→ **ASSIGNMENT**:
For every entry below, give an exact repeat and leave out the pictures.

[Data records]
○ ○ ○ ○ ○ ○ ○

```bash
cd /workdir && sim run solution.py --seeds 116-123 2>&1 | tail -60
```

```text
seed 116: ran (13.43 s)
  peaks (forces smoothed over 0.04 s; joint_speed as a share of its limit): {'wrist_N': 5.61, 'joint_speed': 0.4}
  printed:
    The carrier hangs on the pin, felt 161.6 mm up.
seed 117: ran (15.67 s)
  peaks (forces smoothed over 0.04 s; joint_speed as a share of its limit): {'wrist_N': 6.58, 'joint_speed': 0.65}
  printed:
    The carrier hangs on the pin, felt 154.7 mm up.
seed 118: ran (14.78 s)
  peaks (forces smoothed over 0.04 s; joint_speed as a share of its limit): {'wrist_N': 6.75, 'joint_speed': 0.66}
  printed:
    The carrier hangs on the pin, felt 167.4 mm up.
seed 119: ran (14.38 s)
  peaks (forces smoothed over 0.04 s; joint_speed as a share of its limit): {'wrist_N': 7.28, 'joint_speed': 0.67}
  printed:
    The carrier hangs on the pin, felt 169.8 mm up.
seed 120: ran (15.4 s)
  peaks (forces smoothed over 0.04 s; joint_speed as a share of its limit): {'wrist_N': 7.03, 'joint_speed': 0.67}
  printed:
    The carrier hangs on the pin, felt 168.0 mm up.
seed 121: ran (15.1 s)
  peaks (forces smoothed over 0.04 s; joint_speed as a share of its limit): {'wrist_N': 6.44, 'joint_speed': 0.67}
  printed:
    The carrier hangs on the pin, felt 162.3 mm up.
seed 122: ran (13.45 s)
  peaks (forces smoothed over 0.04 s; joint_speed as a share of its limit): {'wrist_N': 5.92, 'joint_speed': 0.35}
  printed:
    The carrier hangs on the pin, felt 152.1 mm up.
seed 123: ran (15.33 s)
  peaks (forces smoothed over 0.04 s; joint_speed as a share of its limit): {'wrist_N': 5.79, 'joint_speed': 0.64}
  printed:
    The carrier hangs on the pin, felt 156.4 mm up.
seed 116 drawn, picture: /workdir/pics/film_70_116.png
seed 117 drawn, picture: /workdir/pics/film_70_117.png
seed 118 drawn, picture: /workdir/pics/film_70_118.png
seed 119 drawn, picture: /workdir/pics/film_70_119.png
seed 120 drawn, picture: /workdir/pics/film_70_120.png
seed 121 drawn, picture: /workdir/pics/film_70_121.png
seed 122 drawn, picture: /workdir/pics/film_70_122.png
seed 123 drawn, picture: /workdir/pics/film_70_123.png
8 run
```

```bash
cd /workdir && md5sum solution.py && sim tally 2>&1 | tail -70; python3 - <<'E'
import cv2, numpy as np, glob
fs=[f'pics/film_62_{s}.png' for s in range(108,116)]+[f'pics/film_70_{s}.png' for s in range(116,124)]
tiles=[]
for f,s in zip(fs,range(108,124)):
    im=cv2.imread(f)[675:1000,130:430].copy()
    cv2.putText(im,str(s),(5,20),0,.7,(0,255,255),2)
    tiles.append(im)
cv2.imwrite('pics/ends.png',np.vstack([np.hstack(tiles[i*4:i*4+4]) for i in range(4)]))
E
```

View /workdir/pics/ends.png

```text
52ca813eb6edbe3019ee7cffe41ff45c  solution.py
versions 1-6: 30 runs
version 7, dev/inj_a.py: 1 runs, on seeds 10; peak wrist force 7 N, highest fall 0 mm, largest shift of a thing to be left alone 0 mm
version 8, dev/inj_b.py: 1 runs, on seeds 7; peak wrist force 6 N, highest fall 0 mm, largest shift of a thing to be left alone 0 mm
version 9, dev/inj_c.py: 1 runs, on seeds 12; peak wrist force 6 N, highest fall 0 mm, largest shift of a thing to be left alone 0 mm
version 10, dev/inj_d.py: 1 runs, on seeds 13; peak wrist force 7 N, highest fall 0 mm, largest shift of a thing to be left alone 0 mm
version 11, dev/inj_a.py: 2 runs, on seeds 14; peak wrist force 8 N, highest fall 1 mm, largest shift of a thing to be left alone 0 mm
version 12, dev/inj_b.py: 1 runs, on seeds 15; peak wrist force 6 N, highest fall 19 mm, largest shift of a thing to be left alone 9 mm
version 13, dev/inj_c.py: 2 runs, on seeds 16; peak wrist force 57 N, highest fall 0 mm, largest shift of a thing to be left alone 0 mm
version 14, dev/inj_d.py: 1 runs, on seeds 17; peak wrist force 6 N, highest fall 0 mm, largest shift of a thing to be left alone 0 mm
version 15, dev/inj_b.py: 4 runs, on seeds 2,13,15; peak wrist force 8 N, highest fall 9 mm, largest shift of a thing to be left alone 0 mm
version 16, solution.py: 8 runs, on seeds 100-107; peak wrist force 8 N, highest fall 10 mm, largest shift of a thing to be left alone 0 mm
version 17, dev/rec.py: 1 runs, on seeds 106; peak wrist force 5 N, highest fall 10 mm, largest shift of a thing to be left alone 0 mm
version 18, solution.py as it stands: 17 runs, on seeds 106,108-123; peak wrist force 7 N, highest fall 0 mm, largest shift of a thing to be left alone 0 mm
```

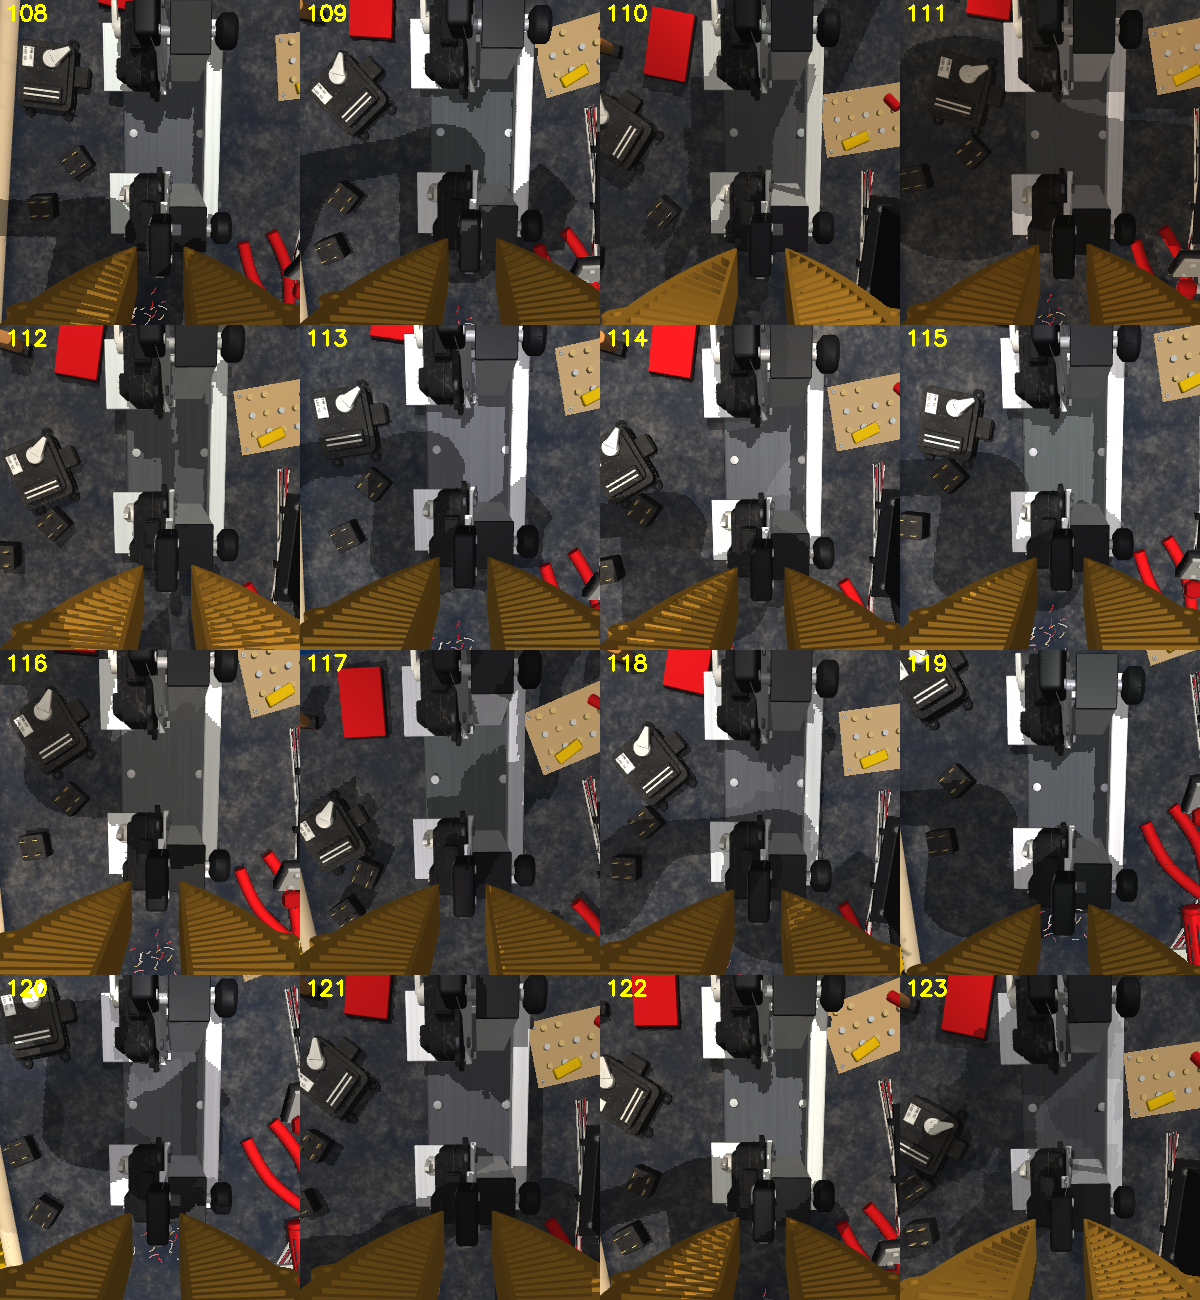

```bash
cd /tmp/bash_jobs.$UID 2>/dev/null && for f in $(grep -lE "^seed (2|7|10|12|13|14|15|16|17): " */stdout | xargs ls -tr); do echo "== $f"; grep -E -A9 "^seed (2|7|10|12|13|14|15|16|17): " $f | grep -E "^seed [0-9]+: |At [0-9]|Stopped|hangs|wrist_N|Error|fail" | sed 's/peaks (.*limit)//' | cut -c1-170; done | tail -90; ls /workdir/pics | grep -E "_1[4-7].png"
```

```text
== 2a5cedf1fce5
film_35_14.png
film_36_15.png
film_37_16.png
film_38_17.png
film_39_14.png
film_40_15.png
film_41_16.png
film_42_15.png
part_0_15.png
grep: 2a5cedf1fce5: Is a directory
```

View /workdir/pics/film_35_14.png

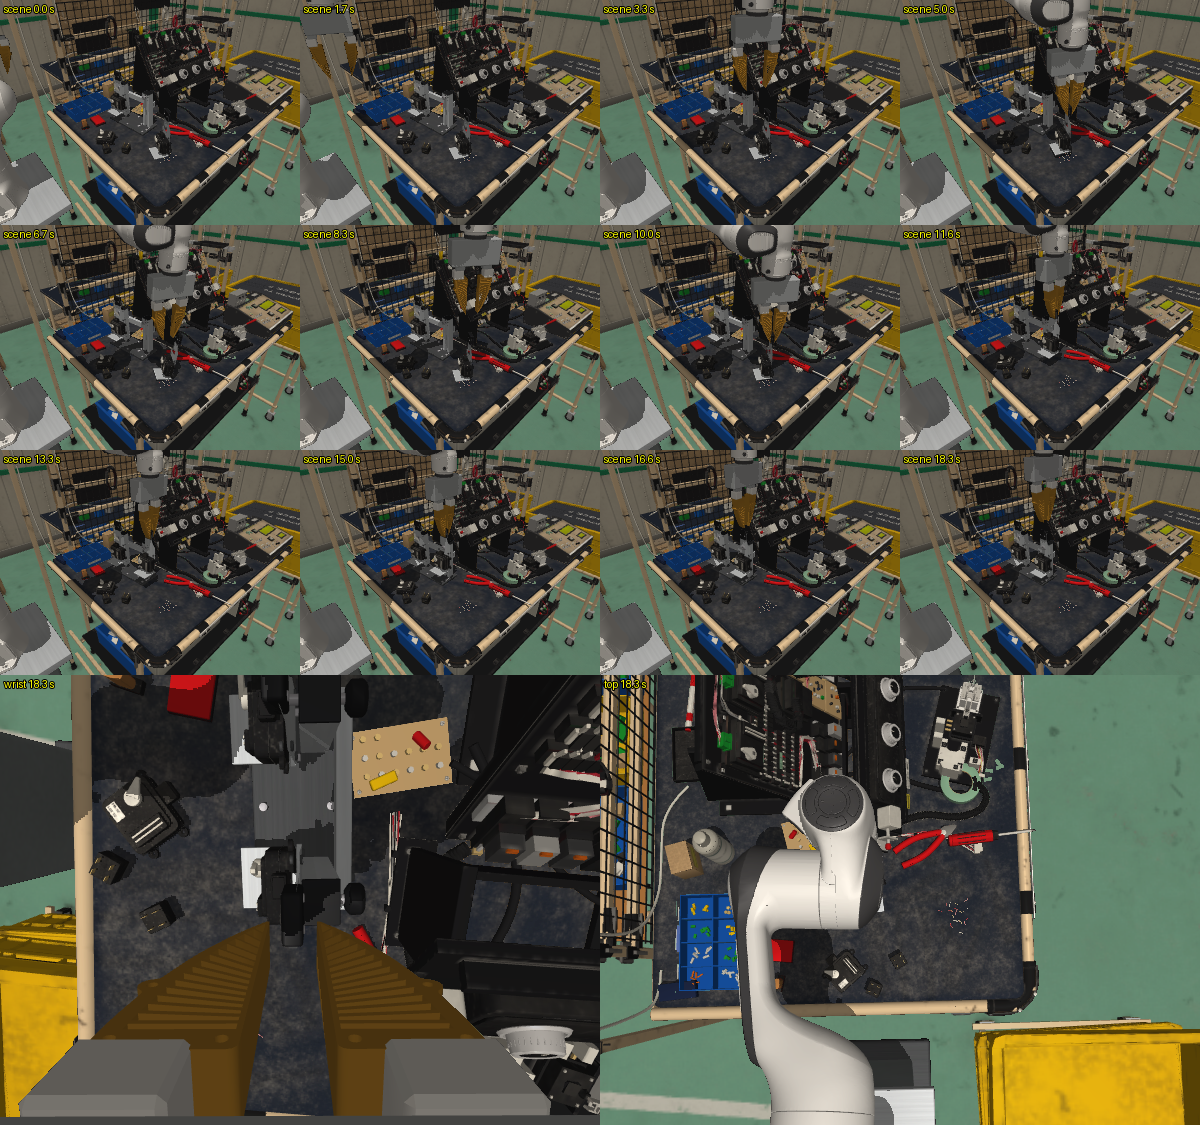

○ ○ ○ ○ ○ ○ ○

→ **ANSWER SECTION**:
```bash
cd /workdir && sim run solution.py --seeds 116-123 2>&1 | tail -60
```

```text
seed 116: ran (13.43 s)
  peaks (forces smoothed over 0.04 s; joint_speed as a share of its limit): {'wrist_N': 5.61, 'joint_speed': 0.4}
  printed:
    The carrier hangs on the pin, felt 161.6 mm up.
seed 117: ran (15.67 s)
  peaks (forces smoothed over 0.04 s; joint_speed as a share of its limit): {'wrist_N': 6.58, 'joint_speed': 0.65}
  printed:
    The carrier hangs on the pin, felt 154.7 mm up.
seed 118: ran (14.78 s)
  peaks (forces smoothed over 0.04 s; joint_speed as a share of its limit): {'wrist_N': 6.75, 'joint_speed': 0.66}
  printed:
    The carrier hangs on the pin, felt 167.4 mm up.
seed 119: ran (14.38 s)
  peaks (forces smoothed over 0.04 s; joint_speed as a share of its limit): {'wrist_N': 7.28, 'joint_speed': 0.67}
  printed:
    The carrier hangs on the pin, felt 169.8 mm up.
seed 120: ran (15.4 s)
  peaks (forces smoothed over 0.04 s; joint_speed as a share of its limit): {'wrist_N': 7.03, 'joint_speed': 0.67}
  printed:
    The carrier hangs on the pin, felt 168.0 mm up.
seed 121: ran (15.1 s)
  peaks (forces smoothed over 0.04 s; joint_speed as a share of its limit): {'wrist_N': 6.44, 'joint_speed': 0.67}
  printed:
    The carrier hangs on the pin, felt 162.3 mm up.
seed 122: ran (13.45 s)
  peaks (forces smoothed over 0.04 s; joint_speed as a share of its limit): {'wrist_N': 5.92, 'joint_speed': 0.35}
  printed:
    The carrier hangs on the pin, felt 152.1 mm up.
seed 123: ran (15.33 s)
  peaks (forces smoothed over 0.04 s; joint_speed as a share of its limit): {'wrist_N': 5.79, 'joint_speed': 0.64}
  printed:
    The carrier hangs on the pin, felt 156.4 mm up.
seed 116 drawn, picture: /workdir/pics/film_70_116.png
seed 117 drawn, picture: /workdir/pics/film_70_117.png
seed 118 drawn, picture: /workdir/pics/film_70_118.png
seed 119 drawn, picture: /workdir/pics/film_70_119.png
seed 120 drawn, picture: /workdir/pics/film_70_120.png
seed 121 drawn, picture: /workdir/pics/film_70_121.png
seed 122 drawn, picture: /workdir/pics/film_70_122.png
seed 123 drawn, picture: /workdir/pics/film_70_123.png
8 run
```

```bash
cd /workdir && md5sum solution.py && sim tally 2>&1 | tail -70; python3 - <<'E'
import cv2, numpy as np, glob
fs=[f'pics/film_62_{s}.png' for s in range(108,116)]+[f'pics/film_70_{s}.png' for s in range(116,124)]
tiles=[]
for f,s in zip(fs,range(108,124)):
    im=cv2.imread(f)[675:1000,130:430].copy()
    cv2.putText(im,str(s),(5,20),0,.7,(0,255,255),2)
    tiles.append(im)
cv2.imwrite('pics/ends.png',np.vstack([np.hstack(tiles[i*4:i*4+4]) for i in range(4)]))
E
```

View /workdir/pics/ends.png

```text
52ca813eb6edbe3019ee7cffe41ff45c  solution.py
versions 1-6: 30 runs
version 7, dev/inj_a.py: 1 runs, on seeds 10; peak wrist force 7 N, highest fall 0 mm, largest shift of a thing to be left alone 0 mm
version 8, dev/inj_b.py: 1 runs, on seeds 7; peak wrist force 6 N, highest fall 0 mm, largest shift of a thing to be left alone 0 mm
version 9, dev/inj_c.py: 1 runs, on seeds 12; peak wrist force 6 N, highest fall 0 mm, largest shift of a thing to be left alone 0 mm
version 10, dev/inj_d.py: 1 runs, on seeds 13; peak wrist force 7 N, highest fall 0 mm, largest shift of a thing to be left alone 0 mm
version 11, dev/inj_a.py: 2 runs, on seeds 14; peak wrist force 8 N, highest fall 1 mm, largest shift of a thing to be left alone 0 mm
version 12, dev/inj_b.py: 1 runs, on seeds 15; peak wrist force 6 N, highest fall 19 mm, largest shift of a thing to be left alone 9 mm
version 13, dev/inj_c.py: 2 runs, on seeds 16; peak wrist force 57 N, highest fall 0 mm, largest shift of a thing to be left alone 0 mm
version 14, dev/inj_d.py: 1 runs, on seeds 17; peak wrist force 6 N, highest fall 0 mm, largest shift of a thing to be left alone 0 mm
version 15, dev/inj_b.py: 4 runs, on seeds 2,13,15; peak wrist force 8 N, highest fall 9 mm, largest shift of a thing to be left alone 0 mm
version 16, solution.py: 8 runs, on seeds 100-107; peak wrist force 8 N, highest fall 10 mm, largest shift of a thing to be left alone 0 mm
version 17, dev/rec.py: 1 runs, on seeds 106; peak wrist force 5 N, highest fall 10 mm, largest shift of a thing to be left alone 0 mm
version 18, solution.py as it stands: 17 runs, on seeds 106,108-123; peak wrist force 7 N, highest fall 0 mm, largest shift of a thing to be left alone 0 mm
```


```bash
cd /tmp/bash_jobs.$UID 2>/dev/null && for f in $(grep -lE "^seed (2|7|10|12|13|14|15|16|17): " */stdout | xargs ls -tr); do echo "== $f"; grep -E -A9 "^seed (2|7|10|12|13|14|15|16|17): " $f | grep -E "^seed [0-9]+: |At [0-9]|Stopped|hangs|wrist_N|Error|fail" | sed 's/peaks (.*limit)//' | cut -c1-170; done | tail -90; ls /workdir/pics | grep -E "_1[4-7].png"
```

```text
== 2a5cedf1fce5
film_35_14.png
film_36_15.png
film_37_16.png
film_38_17.png
film_39_14.png
film_40_15.png
film_41_16.png
film_42_15.png
part_0_15.png
grep: 2a5cedf1fce5: Is a directory
```

View /workdir/pics/film_35_14.png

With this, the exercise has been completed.